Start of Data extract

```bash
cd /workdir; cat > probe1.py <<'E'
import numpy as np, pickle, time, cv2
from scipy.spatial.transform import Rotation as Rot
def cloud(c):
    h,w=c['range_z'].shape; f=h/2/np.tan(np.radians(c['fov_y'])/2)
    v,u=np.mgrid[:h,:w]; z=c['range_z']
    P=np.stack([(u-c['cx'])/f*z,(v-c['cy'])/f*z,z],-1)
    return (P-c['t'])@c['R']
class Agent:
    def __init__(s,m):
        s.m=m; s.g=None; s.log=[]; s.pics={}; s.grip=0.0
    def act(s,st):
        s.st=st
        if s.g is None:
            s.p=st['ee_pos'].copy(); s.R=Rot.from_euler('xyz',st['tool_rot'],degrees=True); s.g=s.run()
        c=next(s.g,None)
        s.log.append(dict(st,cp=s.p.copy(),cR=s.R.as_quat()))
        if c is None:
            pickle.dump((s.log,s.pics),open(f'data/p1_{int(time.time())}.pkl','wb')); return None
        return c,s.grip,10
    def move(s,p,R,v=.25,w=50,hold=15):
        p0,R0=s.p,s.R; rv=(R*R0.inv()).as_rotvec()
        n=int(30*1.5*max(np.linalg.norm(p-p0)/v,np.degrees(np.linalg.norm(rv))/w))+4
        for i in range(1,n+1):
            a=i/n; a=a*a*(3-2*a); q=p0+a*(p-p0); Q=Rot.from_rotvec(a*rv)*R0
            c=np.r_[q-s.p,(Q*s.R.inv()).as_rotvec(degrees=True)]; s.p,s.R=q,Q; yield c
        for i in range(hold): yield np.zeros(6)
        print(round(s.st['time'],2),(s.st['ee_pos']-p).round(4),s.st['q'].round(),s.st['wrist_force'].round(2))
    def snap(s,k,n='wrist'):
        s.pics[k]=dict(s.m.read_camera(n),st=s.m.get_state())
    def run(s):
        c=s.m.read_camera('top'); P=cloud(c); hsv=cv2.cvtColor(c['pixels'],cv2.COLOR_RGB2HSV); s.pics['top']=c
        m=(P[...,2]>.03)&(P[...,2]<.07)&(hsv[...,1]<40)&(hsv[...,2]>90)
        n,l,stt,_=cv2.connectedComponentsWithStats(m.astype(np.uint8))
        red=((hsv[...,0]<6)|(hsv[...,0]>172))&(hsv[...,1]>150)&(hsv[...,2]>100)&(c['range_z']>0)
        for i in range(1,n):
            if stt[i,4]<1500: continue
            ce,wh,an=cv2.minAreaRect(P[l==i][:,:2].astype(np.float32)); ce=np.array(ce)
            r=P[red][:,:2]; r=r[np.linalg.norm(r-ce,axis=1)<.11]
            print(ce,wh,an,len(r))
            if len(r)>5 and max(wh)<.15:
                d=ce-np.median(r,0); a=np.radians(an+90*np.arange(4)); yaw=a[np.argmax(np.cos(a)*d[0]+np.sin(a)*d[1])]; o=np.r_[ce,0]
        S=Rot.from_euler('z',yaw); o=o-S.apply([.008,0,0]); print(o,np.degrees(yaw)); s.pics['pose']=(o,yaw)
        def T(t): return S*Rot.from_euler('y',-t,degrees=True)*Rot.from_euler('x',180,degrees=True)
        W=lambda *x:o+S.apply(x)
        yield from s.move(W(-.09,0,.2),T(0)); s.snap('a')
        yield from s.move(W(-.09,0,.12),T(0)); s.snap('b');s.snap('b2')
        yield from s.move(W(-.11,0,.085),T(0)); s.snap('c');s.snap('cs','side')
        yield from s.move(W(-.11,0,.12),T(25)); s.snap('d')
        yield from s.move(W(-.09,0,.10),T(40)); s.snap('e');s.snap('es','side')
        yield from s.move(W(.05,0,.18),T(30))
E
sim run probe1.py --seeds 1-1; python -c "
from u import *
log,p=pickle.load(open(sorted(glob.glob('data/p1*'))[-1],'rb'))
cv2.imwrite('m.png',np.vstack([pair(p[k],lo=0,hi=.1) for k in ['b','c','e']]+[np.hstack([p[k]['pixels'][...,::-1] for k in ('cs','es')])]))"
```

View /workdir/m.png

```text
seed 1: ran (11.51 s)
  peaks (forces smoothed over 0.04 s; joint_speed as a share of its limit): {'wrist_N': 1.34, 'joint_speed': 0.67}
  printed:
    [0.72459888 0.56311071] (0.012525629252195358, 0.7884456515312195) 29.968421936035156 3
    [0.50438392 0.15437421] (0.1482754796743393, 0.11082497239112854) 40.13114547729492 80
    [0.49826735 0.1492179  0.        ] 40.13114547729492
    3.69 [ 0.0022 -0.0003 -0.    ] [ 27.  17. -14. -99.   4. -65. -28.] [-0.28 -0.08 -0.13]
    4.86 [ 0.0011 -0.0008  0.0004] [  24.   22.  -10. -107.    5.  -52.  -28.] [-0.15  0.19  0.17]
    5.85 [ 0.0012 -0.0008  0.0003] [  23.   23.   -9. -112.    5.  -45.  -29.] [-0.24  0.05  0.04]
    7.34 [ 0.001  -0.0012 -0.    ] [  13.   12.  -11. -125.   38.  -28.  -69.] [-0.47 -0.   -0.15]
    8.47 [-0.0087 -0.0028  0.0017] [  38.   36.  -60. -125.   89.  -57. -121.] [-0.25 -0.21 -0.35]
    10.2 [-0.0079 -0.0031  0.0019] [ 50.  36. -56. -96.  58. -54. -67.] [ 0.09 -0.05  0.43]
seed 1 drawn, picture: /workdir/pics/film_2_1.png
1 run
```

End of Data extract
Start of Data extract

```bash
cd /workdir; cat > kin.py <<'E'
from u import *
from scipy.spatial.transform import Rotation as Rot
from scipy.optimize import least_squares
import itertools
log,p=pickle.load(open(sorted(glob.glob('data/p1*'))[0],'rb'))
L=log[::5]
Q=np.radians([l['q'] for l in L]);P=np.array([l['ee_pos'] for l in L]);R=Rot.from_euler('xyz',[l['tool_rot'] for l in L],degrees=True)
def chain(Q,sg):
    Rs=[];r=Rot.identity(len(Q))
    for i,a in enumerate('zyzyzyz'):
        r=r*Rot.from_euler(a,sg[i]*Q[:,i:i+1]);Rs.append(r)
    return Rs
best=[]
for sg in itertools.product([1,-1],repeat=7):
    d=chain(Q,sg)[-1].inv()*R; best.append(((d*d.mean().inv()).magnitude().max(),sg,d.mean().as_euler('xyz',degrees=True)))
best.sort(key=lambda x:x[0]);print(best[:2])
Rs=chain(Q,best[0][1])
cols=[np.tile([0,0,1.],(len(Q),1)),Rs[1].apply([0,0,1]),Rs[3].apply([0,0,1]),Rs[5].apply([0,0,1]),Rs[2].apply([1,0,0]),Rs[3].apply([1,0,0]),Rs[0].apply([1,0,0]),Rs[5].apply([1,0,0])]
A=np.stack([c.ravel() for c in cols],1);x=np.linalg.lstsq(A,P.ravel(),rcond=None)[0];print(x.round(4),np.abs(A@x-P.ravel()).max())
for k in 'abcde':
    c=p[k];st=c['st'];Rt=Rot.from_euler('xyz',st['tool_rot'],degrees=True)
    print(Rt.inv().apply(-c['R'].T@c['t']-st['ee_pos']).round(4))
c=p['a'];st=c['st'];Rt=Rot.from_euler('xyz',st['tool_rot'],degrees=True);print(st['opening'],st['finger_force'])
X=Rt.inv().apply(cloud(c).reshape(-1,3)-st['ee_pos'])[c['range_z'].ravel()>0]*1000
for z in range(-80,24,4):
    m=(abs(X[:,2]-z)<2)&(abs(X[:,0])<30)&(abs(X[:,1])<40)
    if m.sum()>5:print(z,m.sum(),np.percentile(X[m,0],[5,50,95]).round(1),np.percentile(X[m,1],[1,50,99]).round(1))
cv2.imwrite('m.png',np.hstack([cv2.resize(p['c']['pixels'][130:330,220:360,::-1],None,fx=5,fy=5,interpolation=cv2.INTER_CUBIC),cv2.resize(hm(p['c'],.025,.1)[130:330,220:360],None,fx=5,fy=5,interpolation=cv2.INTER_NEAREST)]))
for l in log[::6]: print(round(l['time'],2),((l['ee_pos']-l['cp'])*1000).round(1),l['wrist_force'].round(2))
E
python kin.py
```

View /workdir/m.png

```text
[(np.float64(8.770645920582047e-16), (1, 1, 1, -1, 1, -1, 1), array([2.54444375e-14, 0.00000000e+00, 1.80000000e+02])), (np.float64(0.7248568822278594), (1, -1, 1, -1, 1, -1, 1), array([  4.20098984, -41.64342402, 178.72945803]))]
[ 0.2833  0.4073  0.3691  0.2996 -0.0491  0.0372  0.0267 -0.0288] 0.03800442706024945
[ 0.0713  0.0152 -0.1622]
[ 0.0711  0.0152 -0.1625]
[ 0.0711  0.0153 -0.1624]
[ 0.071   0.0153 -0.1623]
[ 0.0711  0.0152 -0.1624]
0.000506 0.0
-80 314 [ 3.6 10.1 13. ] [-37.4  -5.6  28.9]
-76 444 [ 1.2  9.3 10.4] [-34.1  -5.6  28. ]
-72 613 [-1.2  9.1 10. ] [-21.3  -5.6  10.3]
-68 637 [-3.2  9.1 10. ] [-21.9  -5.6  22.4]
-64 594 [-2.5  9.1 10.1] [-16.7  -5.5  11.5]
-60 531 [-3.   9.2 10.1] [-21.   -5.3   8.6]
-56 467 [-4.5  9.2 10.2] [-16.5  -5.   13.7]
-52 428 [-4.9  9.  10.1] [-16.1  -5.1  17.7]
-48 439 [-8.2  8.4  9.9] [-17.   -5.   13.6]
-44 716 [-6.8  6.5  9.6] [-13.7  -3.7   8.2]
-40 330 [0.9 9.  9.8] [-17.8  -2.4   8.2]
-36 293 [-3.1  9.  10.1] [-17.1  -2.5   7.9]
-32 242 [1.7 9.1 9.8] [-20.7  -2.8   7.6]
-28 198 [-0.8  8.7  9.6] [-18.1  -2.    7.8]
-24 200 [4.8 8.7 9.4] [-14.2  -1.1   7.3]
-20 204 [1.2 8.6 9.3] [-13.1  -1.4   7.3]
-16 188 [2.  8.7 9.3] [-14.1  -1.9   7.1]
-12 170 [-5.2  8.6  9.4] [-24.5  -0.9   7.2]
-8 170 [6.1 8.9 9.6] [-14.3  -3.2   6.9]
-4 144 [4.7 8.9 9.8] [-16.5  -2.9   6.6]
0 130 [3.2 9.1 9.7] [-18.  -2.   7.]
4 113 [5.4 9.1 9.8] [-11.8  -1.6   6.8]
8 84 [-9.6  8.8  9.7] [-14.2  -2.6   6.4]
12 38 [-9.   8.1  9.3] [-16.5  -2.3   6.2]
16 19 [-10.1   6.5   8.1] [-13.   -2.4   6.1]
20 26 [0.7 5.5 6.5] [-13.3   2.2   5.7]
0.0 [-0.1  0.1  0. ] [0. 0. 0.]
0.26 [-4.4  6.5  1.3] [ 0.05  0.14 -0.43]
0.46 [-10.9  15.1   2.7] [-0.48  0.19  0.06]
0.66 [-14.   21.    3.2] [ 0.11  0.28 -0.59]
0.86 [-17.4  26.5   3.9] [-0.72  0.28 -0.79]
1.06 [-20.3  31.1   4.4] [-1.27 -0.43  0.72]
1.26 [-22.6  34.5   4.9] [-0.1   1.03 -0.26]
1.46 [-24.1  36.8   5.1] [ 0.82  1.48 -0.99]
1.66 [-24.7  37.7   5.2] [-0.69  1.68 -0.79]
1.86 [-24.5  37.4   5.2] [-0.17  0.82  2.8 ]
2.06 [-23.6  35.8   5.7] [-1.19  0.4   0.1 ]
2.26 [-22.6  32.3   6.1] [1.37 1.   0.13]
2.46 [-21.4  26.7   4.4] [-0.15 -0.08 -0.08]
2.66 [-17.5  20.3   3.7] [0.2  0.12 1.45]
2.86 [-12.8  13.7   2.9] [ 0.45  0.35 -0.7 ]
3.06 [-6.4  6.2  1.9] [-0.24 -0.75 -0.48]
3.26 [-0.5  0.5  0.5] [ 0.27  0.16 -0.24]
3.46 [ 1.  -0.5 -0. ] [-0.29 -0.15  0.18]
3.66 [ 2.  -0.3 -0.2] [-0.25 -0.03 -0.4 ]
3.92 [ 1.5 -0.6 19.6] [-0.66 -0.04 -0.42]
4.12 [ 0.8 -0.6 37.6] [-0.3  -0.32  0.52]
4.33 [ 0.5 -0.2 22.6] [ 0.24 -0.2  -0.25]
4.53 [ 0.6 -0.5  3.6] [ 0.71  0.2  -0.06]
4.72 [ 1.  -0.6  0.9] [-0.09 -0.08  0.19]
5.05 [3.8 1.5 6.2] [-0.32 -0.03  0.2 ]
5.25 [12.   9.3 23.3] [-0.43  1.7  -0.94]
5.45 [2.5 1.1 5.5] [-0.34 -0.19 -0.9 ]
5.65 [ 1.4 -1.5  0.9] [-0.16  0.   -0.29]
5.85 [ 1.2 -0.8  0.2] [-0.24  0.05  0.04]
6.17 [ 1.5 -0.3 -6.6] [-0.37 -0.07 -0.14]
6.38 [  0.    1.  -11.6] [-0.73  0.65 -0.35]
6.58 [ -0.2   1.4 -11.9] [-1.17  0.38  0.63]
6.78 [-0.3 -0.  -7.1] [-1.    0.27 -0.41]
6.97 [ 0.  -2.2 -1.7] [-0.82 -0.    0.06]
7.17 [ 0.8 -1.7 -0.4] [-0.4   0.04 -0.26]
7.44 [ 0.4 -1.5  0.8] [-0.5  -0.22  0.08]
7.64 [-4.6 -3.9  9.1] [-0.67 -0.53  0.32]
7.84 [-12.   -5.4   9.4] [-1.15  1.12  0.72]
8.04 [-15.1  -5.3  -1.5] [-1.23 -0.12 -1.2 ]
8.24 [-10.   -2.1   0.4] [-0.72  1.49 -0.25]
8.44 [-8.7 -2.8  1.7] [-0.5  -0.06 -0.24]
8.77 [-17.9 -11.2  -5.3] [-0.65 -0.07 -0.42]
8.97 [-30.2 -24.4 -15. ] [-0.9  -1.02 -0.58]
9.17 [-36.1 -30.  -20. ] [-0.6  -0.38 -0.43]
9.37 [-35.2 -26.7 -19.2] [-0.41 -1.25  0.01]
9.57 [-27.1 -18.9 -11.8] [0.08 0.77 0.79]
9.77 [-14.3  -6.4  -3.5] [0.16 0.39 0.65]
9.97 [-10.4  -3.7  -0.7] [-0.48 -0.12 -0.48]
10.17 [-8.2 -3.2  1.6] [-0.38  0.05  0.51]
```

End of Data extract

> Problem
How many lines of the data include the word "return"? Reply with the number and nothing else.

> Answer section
5